In his speech setting out plans for welfare reform, David Cameron says he is passionate about creating a new culture of responsibility in his Big Society. Doncaster residents disagree.
The question is, can Kensington and Chelsea be seen as an equal partner with Doncaster in Cameron’s view of the Big Society? I ask because I am actively involved in the Save Our Libraries campaign in Doncaster. Doncaster Council are currently proposing to close fourteen out of twenty six libraries with the loss of forty to fifty jobs.
This follows on from the decision to axe the Wardens Service for elderly and disabled residents. We now learn that there is a plan to close twelve primary schools in the town.
These plans, if implemented, will have a massive, negative impact on the communities, with all age groups affected. Doncaster still suffers from the deprivation created by Thatcher’s policies that destroyed the coal and other industries in this area. This legacy has created a need for investment in Doncaster, rather than one of the largest cuts to government grants in the country of 8.9 percent.

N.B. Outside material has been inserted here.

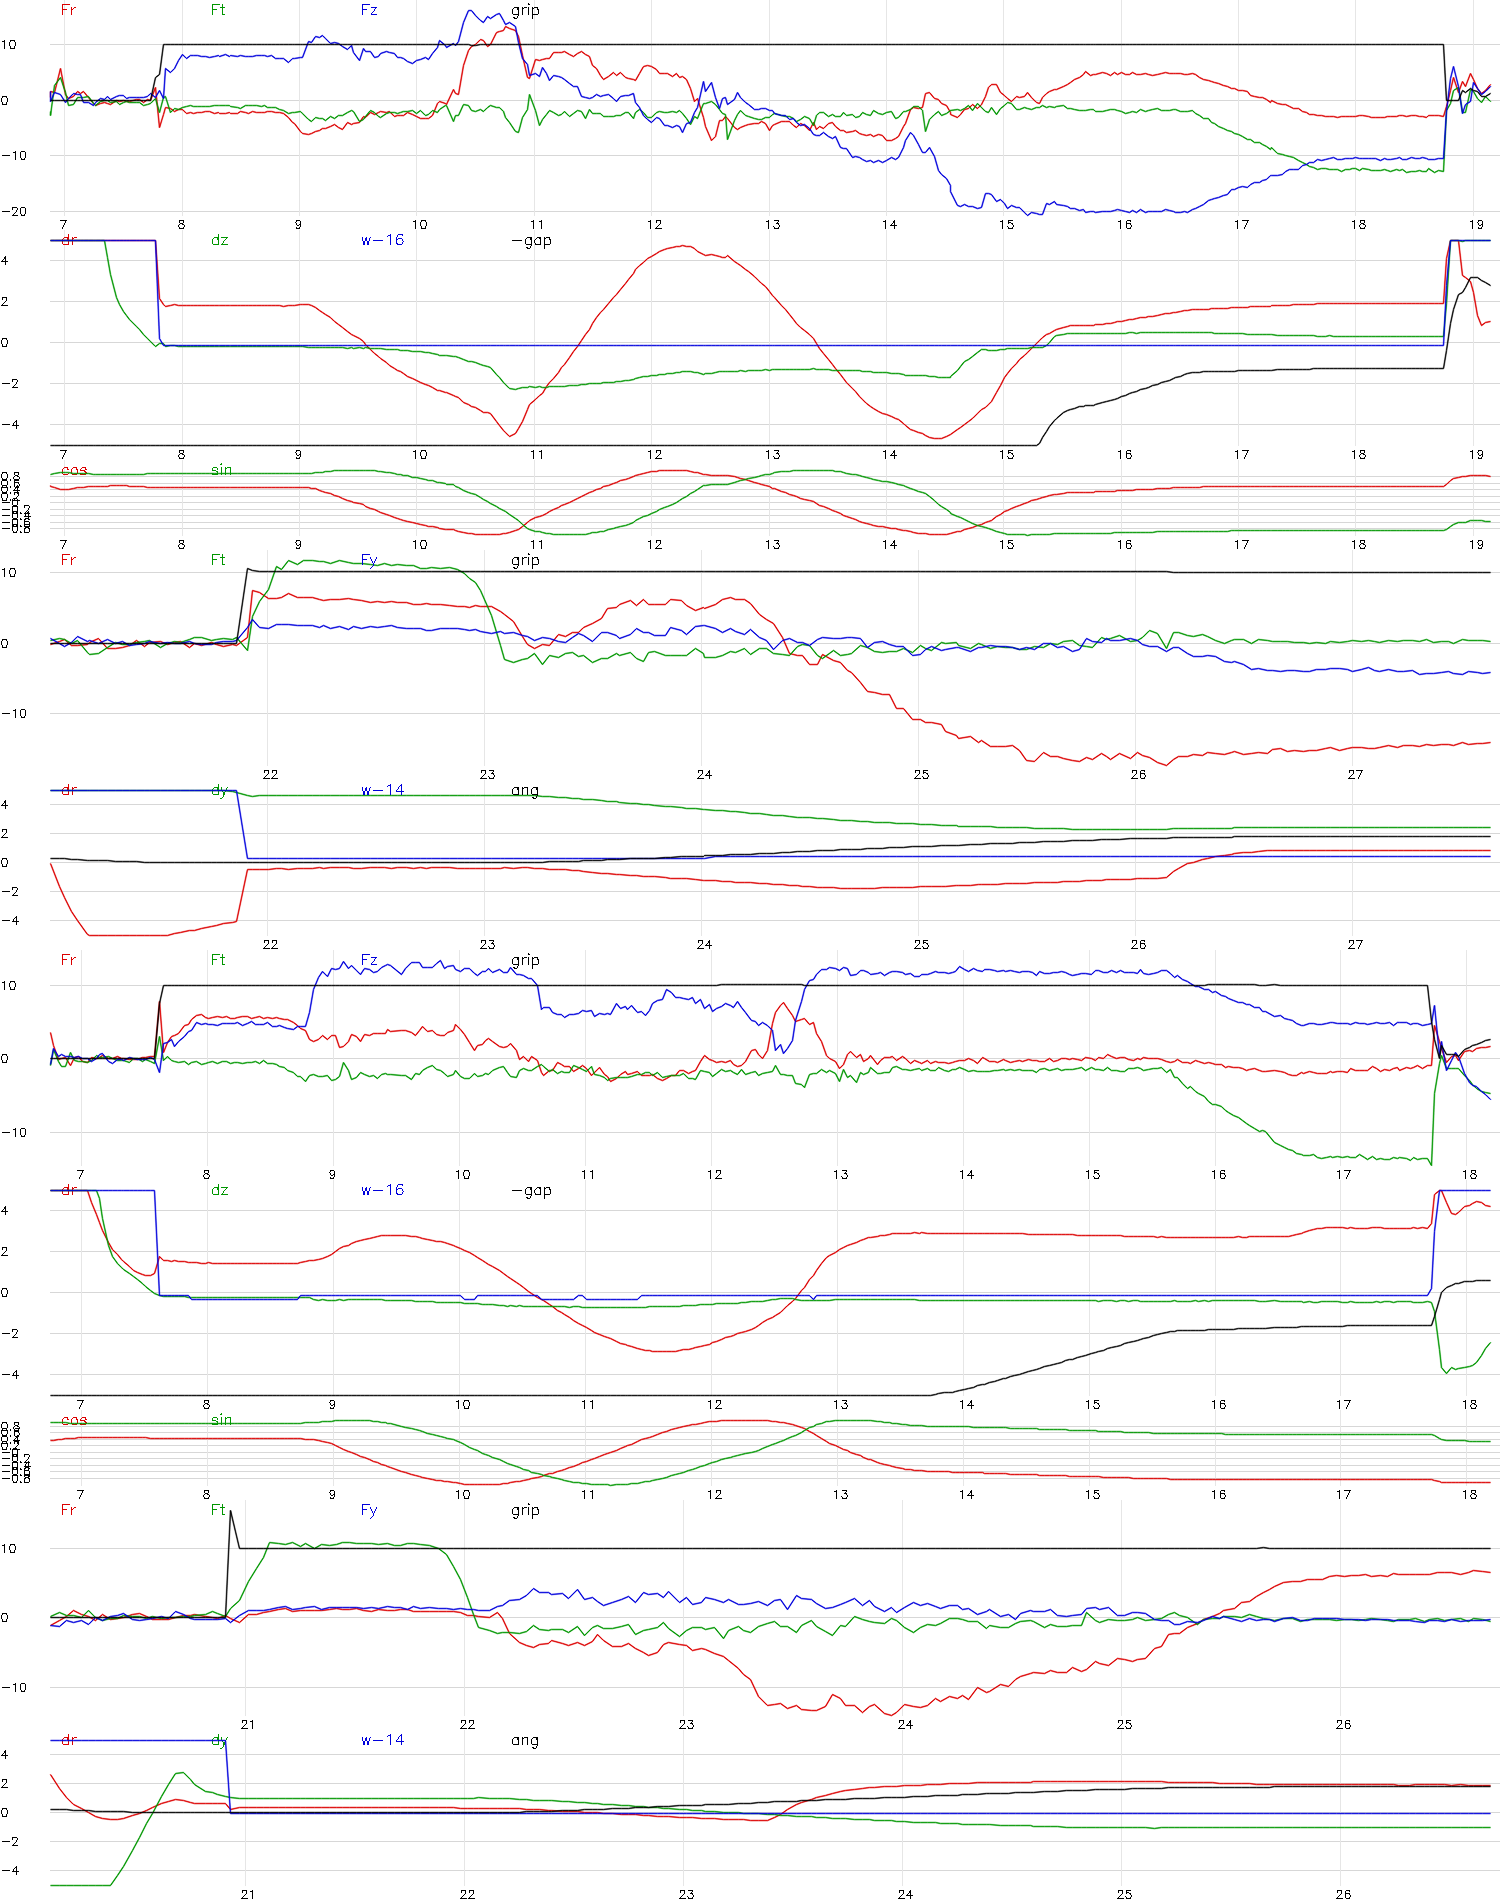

Cameron’s definition of the Big Society appears to be radically different from the people on the streets of Doncaster, who define it as a euphemism for cuts. Cameron’s vision of a Big Society is heavily dependent upon the voluntary sector. However, funding to the voluntary sector has been drastically cut with even the outgoing chair of the Community Service Volunteers criticising the viability of the policy. She is part of a growing chorus of dissident voices who now recognise Cameron’s ‘Brave New World’ to be nothing more than a dystopian catastrophe. It’s widely recognised that the present policies, if implemented, will create a massive increase in unemployment. The change in benefits proposed and the sanctions that could be placed on the unemployed will lead to ‘compulsory volunteers’.
We are now seeing a number of the ConDem policies being reversed due to public protest and pressure. Only today it was announced that the plans to sell off public forests has been abandoned along with the plans to reduce housing benefit to the long term unemployed by 10 percent.
It is clear that the ConDem government with all its millionaire ministers is out of touch with ordinary people. But no longer will ordinary people be prepared to sit back and accept whatever is thrown at them. All over the country campaign groups, such as the Save Our Libraries group in Doncaster, are emerging with many creating national networks to oppose the cuts that will affect their communities. For the first time in decades people are coming together with a common purpose.
While the Environment Minister Caroline Spelman said last week in reference to the backtracking of the sale of public forests, "we got this one wrong," the people are now telling the ConDem government: you got it all wrong.
The Doncaster Save our Libraries campaign received some great news last week: the proposed closure of 14 libraries has been deferred for 12 months. Doncaster Council has at last woke up to the fact that they can't ignore the people of Doncaster. In communities all over Doncaster people have fought to save their local library. This is a great victory for people power but the fight against the cuts goes on.